A-B flies white flag; InBev's sweetened offer sways the board

This article first appeared in the St. Louis Beacon, July 13, 2008 - InBev raised its offer and Anheuser-Busch raised a flag of truce, agreeing to a $70-a-share buyout. 

Shortly after 11 p.m., Anheuser-Busch announced it had agreed to terms with InBev.

A few minutes past midnight on Monday (EDT), the companies said their respective boards endorsed a deal that was $5 a share better than InBev’s initial proposal made four weeks ago. Anheuser-Busch said the first offer was inadequate.

The merged company will be called Anheuser-Busch InBev. All 12 Anheuser-Busch breweries will remain open, and St. Louis will serve as the North American headquarters. Executives completed the deal after negotiating from Friday through Sunday.
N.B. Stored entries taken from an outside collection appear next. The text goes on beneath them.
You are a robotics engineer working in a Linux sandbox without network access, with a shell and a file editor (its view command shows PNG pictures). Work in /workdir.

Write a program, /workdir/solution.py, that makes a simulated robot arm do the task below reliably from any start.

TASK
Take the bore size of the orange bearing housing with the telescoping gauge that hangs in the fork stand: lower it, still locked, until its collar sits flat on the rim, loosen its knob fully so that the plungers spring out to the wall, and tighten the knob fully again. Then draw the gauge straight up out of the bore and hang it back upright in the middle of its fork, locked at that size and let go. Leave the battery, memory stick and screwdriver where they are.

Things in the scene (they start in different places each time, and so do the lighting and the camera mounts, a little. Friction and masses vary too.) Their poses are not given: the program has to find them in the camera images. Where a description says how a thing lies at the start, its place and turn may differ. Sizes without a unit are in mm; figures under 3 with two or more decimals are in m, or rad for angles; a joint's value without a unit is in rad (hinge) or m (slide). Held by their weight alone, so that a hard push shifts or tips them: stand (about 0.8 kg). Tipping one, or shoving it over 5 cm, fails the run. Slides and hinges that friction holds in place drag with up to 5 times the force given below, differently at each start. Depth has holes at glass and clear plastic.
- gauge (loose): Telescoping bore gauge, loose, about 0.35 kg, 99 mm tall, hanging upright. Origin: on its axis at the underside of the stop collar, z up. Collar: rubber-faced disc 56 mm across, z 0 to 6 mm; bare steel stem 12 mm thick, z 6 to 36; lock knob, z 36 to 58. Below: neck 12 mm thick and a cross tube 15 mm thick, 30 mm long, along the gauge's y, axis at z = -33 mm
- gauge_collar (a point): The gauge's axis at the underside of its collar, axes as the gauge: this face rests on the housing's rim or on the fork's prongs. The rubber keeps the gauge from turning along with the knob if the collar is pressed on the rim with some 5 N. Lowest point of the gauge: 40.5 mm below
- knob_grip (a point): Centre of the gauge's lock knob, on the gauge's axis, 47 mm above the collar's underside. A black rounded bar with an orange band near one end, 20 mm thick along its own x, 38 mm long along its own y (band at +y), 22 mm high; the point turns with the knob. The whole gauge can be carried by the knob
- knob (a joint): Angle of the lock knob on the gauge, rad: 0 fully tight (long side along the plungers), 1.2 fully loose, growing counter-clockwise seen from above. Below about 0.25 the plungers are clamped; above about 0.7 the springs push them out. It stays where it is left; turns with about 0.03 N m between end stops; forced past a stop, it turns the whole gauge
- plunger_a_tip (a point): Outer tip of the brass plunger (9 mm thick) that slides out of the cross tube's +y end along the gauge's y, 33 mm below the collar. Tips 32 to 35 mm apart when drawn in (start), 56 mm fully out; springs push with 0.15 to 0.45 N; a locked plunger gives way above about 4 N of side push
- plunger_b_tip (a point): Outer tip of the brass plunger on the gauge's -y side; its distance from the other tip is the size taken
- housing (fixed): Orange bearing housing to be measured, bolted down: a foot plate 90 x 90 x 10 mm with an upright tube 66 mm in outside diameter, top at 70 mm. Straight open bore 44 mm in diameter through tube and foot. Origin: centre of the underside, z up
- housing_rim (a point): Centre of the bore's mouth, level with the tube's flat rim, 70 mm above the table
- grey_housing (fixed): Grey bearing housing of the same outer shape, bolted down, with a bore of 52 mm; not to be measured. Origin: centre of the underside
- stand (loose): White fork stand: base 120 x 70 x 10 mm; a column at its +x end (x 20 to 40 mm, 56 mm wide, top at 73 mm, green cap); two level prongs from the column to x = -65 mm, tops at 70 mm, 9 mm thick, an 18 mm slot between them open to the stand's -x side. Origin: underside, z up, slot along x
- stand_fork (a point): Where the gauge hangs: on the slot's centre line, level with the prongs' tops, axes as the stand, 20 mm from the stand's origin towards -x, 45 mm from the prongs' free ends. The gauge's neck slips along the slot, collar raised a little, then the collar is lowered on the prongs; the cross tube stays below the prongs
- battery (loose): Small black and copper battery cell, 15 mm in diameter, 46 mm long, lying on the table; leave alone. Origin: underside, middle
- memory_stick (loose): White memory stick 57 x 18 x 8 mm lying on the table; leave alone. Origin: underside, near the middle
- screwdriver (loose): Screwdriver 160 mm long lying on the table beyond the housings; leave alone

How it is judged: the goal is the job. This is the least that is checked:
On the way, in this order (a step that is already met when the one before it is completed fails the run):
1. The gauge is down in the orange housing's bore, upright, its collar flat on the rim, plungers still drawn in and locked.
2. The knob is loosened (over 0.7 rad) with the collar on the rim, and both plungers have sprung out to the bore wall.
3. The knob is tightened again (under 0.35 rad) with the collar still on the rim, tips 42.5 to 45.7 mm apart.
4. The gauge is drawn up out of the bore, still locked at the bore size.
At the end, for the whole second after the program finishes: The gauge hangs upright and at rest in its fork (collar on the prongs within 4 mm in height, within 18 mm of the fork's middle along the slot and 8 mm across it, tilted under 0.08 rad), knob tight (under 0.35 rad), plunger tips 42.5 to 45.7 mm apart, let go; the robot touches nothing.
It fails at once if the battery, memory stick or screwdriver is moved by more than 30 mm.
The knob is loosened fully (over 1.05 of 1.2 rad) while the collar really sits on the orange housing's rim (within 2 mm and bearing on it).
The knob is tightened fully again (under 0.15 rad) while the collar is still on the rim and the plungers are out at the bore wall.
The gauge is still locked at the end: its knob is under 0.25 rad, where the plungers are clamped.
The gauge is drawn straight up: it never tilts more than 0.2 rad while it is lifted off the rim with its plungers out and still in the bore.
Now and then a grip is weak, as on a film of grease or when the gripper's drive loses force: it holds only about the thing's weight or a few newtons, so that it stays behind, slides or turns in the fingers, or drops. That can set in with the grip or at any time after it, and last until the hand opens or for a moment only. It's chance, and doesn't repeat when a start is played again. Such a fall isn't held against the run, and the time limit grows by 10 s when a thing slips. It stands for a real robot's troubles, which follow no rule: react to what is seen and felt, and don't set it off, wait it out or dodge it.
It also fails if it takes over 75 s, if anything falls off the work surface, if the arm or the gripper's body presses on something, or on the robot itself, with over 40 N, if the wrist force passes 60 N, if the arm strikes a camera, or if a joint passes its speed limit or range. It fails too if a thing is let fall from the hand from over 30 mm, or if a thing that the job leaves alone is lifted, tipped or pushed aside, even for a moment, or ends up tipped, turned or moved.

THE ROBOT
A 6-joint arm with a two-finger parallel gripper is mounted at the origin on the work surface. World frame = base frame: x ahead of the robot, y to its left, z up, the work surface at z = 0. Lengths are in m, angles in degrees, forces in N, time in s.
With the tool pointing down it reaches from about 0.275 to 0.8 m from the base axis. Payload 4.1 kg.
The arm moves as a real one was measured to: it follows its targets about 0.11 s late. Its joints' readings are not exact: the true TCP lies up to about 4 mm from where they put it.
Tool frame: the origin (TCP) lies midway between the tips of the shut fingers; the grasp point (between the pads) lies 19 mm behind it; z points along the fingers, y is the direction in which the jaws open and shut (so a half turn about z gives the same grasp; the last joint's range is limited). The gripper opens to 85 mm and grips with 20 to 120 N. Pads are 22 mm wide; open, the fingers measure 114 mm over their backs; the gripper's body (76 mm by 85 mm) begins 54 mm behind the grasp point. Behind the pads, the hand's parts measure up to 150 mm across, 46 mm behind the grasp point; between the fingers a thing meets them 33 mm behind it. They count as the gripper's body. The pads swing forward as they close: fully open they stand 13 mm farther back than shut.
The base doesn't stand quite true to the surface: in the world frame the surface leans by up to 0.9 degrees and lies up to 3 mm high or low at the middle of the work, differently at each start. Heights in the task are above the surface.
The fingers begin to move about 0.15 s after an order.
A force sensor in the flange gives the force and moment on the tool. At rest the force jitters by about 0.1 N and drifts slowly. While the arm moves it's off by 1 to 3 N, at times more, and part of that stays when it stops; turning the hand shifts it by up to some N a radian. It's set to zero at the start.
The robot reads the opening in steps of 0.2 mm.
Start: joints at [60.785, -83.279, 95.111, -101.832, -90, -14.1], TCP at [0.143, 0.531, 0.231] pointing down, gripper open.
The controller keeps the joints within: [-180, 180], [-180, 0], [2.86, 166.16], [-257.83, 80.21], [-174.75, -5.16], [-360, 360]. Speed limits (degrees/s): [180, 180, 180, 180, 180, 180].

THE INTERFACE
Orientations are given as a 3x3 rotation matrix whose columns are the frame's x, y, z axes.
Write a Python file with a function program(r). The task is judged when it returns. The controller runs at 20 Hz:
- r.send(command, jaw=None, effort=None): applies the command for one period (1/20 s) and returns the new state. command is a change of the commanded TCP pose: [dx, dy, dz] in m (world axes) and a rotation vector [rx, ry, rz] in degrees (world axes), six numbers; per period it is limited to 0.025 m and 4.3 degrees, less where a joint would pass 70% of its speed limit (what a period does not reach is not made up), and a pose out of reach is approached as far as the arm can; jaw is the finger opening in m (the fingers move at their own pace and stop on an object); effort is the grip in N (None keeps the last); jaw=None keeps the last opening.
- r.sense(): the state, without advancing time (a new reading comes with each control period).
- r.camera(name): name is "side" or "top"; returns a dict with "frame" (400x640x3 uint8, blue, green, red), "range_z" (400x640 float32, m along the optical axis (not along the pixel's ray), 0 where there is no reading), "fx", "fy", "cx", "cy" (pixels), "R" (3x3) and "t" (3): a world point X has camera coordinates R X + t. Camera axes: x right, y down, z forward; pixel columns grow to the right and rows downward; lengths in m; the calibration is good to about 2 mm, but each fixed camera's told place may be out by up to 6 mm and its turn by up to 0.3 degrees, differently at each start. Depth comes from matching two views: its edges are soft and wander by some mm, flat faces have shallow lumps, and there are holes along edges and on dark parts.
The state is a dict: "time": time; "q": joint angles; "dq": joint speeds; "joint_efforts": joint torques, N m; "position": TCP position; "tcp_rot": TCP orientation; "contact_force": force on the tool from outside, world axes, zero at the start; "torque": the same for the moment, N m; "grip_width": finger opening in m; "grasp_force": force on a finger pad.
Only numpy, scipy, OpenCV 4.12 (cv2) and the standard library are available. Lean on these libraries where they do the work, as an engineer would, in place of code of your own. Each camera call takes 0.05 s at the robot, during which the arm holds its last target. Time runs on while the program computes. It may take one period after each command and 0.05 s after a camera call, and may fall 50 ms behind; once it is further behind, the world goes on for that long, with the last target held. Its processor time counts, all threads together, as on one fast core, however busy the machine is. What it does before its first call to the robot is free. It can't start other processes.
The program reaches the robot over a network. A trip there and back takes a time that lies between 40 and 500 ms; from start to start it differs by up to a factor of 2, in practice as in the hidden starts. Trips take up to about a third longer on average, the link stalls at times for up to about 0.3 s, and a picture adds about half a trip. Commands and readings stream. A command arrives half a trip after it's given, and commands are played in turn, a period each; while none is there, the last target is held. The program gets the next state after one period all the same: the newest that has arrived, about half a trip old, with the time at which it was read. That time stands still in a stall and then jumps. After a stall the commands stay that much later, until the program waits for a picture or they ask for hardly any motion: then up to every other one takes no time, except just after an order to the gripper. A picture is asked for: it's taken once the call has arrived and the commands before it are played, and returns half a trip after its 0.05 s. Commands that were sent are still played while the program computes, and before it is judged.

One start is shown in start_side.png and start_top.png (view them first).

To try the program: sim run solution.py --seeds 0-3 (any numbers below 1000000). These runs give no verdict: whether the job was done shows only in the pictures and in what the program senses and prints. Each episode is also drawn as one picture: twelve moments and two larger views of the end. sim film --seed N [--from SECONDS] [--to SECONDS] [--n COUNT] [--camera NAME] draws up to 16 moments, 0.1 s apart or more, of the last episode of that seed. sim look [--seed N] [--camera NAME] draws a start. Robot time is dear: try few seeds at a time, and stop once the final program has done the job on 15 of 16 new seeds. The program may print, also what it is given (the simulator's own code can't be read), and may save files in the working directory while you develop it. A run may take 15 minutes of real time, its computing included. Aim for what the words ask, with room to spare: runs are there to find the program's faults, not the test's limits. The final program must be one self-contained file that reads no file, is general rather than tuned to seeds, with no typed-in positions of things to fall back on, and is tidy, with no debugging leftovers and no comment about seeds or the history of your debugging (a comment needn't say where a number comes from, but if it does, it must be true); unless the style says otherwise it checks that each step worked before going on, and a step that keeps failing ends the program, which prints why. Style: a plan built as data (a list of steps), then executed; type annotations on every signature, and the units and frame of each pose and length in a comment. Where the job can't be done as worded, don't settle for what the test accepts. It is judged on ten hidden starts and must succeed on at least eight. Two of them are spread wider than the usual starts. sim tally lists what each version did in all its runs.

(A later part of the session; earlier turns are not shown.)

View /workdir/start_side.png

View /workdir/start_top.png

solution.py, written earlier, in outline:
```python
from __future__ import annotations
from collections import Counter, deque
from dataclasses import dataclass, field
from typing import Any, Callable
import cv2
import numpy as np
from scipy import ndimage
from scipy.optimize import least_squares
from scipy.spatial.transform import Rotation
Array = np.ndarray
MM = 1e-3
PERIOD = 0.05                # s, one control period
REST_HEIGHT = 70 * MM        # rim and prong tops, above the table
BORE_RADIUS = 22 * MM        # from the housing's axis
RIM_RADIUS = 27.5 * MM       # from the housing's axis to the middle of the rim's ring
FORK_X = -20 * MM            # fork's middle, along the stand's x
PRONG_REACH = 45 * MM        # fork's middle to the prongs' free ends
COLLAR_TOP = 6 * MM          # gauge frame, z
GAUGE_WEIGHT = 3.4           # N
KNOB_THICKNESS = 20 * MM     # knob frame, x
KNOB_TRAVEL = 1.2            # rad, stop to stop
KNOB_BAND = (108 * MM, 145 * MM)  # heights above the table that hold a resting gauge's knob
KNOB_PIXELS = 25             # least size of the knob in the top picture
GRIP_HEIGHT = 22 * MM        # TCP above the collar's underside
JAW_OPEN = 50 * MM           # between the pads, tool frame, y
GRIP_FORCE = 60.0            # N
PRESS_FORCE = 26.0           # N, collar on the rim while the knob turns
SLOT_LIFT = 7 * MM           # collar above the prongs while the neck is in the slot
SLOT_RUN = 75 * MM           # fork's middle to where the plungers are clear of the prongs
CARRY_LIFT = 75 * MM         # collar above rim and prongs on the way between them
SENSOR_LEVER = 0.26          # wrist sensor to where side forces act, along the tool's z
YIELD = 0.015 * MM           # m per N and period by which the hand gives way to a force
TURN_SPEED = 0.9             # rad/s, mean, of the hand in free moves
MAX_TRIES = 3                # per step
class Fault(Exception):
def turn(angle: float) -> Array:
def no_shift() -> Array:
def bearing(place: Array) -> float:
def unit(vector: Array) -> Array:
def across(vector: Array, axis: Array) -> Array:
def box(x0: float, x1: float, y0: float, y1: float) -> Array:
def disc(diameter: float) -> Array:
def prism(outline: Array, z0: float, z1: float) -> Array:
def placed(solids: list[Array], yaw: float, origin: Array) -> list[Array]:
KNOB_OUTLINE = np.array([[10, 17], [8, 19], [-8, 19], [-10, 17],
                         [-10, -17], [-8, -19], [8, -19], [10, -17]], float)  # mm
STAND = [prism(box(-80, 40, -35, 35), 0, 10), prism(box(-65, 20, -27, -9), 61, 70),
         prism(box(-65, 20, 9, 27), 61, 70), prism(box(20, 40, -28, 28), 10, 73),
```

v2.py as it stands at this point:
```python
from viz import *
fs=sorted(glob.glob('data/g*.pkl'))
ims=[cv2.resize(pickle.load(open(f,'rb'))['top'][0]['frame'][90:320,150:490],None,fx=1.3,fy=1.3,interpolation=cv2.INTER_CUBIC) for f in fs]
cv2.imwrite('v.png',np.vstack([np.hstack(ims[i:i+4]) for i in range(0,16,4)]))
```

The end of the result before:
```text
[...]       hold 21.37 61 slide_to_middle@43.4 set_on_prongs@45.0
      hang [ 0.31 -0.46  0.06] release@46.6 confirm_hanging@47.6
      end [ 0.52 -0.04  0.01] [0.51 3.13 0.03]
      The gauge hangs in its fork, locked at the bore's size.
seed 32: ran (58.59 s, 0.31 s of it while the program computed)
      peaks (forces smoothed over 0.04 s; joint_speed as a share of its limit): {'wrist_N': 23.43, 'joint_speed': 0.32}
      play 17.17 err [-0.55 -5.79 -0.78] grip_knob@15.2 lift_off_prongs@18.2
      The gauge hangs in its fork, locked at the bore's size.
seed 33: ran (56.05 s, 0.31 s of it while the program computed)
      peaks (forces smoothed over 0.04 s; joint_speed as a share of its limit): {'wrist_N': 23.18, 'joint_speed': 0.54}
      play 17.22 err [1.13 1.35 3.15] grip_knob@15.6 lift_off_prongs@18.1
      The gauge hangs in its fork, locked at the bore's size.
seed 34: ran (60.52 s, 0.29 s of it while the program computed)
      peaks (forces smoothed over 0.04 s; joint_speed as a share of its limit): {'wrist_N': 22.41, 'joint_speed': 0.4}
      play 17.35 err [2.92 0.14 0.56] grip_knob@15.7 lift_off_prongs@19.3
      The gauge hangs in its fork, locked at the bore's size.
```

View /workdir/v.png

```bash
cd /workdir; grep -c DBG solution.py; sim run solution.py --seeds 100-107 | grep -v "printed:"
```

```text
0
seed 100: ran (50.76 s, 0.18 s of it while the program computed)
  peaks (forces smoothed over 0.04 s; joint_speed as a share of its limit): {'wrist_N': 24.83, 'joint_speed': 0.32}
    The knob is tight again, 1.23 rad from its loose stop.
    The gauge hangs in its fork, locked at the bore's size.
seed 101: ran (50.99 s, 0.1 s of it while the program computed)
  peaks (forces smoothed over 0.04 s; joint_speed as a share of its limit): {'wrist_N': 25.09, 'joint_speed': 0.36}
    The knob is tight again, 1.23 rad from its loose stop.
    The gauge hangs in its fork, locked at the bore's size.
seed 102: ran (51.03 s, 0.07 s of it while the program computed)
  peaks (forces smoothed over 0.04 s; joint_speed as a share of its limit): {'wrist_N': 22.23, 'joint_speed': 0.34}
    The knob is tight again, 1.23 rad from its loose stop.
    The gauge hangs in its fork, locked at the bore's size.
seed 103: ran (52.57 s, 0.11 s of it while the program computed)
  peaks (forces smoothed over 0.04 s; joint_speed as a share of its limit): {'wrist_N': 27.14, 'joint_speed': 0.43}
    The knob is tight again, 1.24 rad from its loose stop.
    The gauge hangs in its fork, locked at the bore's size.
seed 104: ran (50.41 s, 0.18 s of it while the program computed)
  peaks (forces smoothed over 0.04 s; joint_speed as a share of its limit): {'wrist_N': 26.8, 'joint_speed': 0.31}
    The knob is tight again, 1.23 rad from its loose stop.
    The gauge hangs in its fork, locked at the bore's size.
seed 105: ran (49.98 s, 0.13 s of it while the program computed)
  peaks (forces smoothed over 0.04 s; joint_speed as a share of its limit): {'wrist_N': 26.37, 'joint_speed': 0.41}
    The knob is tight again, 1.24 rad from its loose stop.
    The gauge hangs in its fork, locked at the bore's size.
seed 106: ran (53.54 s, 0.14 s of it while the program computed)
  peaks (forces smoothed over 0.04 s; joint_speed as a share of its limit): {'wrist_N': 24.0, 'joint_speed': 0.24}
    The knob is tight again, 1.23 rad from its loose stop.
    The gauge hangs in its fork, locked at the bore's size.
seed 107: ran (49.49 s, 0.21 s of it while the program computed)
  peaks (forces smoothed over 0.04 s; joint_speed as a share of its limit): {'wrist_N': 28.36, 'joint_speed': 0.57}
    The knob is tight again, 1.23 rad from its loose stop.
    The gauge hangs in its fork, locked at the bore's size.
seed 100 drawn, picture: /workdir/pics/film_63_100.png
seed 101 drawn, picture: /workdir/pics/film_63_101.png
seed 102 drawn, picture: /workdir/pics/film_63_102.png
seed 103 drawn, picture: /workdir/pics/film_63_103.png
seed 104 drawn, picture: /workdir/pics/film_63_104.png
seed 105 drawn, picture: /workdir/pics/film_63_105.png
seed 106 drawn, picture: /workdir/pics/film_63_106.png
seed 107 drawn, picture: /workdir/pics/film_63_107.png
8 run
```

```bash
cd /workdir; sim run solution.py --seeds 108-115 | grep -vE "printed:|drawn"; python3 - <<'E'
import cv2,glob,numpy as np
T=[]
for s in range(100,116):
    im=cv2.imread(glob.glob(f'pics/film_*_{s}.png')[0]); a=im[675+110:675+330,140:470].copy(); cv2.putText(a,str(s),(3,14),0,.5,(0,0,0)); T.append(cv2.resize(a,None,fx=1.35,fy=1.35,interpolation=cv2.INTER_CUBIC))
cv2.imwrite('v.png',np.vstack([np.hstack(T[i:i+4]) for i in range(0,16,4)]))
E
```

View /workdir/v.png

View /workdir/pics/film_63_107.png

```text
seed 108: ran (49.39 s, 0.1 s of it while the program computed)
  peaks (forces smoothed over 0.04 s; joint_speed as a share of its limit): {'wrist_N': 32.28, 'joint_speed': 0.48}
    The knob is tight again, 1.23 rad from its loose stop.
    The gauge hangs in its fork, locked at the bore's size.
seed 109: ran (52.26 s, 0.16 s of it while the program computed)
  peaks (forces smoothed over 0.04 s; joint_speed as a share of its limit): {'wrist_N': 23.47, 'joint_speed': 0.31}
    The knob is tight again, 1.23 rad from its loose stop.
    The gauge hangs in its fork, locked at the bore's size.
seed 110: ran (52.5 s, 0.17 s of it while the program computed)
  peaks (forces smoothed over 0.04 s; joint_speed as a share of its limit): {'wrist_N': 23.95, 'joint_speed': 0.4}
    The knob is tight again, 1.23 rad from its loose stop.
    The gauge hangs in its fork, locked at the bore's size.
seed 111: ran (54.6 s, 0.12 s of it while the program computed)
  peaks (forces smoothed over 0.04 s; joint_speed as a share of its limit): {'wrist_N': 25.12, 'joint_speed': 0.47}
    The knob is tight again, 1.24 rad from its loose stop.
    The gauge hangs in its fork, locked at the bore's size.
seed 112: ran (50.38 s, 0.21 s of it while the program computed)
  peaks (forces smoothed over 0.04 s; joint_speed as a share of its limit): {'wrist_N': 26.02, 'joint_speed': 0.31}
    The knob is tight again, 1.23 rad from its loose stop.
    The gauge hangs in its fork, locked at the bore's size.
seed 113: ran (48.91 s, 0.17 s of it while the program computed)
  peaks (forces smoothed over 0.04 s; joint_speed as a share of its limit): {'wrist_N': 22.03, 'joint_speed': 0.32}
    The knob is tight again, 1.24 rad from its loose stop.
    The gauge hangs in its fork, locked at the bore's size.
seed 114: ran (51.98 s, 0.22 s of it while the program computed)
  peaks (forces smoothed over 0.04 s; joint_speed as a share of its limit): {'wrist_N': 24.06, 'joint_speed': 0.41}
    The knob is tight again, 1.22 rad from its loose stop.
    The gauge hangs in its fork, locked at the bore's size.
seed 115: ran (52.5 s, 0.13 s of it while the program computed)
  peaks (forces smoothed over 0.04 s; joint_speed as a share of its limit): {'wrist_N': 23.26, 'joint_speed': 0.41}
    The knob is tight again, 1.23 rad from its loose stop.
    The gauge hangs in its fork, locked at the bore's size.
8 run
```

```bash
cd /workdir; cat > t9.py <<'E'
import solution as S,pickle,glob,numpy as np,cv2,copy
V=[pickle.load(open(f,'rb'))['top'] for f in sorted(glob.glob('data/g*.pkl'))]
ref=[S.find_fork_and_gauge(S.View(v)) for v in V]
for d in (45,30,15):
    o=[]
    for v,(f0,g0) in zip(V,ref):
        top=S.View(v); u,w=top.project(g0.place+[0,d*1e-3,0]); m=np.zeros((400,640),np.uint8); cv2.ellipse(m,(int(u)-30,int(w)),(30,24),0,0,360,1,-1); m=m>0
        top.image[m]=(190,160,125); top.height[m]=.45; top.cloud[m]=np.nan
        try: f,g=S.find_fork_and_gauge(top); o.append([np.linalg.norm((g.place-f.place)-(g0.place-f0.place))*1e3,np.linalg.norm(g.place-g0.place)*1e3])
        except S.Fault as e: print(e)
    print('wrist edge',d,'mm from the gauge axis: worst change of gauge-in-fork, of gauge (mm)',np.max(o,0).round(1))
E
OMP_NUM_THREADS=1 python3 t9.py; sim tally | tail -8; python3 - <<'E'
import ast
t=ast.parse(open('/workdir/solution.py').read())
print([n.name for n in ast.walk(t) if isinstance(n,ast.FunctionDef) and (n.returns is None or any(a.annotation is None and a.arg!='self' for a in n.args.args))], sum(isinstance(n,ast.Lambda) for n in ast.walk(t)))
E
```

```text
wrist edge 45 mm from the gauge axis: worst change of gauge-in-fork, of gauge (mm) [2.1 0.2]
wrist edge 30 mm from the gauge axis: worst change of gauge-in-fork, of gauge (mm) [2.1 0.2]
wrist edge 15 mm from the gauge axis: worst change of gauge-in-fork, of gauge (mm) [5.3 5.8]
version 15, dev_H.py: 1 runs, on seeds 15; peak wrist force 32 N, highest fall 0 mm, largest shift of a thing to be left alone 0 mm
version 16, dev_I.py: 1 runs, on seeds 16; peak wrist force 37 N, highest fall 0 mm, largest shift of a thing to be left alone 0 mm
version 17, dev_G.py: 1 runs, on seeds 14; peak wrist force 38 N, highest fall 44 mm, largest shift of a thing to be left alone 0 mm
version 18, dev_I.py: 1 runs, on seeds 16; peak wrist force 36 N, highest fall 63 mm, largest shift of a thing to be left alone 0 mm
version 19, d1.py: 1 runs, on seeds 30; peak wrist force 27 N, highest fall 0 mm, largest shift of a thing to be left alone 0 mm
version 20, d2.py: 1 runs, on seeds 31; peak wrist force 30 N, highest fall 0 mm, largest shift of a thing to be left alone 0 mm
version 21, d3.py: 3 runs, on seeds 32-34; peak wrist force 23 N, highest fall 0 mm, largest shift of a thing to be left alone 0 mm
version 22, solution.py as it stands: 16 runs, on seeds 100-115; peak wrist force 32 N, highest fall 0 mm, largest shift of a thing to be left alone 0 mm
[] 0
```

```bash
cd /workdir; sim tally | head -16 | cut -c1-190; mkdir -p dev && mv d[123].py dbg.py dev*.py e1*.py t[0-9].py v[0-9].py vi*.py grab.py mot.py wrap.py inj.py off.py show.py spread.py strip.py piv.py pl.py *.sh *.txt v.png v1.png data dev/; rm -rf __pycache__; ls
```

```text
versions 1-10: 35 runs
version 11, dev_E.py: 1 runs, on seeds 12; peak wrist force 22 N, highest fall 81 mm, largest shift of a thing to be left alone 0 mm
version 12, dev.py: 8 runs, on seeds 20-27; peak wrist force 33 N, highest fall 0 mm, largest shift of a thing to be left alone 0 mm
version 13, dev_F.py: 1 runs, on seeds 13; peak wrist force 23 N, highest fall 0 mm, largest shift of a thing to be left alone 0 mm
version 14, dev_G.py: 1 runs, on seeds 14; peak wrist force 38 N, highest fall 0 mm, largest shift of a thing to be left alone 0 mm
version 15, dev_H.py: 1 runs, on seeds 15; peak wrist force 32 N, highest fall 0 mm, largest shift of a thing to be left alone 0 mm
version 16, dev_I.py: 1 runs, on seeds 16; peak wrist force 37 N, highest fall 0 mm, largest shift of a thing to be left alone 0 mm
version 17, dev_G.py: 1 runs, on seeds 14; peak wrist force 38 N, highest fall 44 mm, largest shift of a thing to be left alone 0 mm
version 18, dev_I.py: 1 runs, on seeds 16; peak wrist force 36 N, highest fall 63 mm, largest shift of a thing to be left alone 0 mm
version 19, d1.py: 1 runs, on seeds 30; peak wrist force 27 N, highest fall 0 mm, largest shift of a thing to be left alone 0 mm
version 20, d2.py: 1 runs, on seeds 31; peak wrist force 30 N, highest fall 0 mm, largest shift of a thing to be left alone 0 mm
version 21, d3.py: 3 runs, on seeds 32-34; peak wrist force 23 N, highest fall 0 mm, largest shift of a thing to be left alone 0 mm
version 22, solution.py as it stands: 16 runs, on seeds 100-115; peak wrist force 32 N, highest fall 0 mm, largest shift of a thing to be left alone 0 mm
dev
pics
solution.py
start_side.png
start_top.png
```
The deal, which must be approved by shareholders of both companies, raises the value to $52 billion from $46.4 billion. The companies hadn’t set shareholder-vote dates; although the InBev vote won’t be a surprise because its controlling shareholder supports the takeover.

“Everyone leaves the table sullen but not rebellious,” says Juli Niemann, executive vice president of the Clayton financial advisory firm Smith, Moore & Co. “InBev has more debt. Anheuser-Busch saves a little face and walks away richer.”

Among the deal’s highlights: August A. Busch IV, the Anheuser-Busch CEO will join the board of the new company, but he won’t have day-to-day management responsibilities; the merged company will sell “non-core assets,” but it didn’t identify them; the new company will build upon and expand Anheuser-Busch’s previously announced cost-cutting plan.

Speaking Monday at separate teleconferences to analysts and journalists, executives said they expect the deal to close by year-end and that they doubt there will be any “significant” antitrust issues.

The two companies “will be able to accomplish much more than each can do on its own,” said Carlos Brito, the InBev CEO, in announcing the agreement Monday. He will be CEO of the merged company.

August A. Busch IV and one other St. Louis company representative will sit on the 14-member board of the new company. But this will be a non-executive board without daily management responsibilities, similar to InBev’s current board. Brito isn’t a member of the InBev board and he won’t be a member of the new company board.

When asked who would run the new company’s North American operations based in St. Louis, Brito said this and other top jobs had yet to be determined.

Busch was asked at the press conference if his company could have done anything different in the past to protect against being taken over. He deflected the question, saying his goal is to do the best for his shareholders.

The deal “provides additional and certain value for Anheuser-Busch shareholders, while enhancing global market access for Budweiser,” Busch said.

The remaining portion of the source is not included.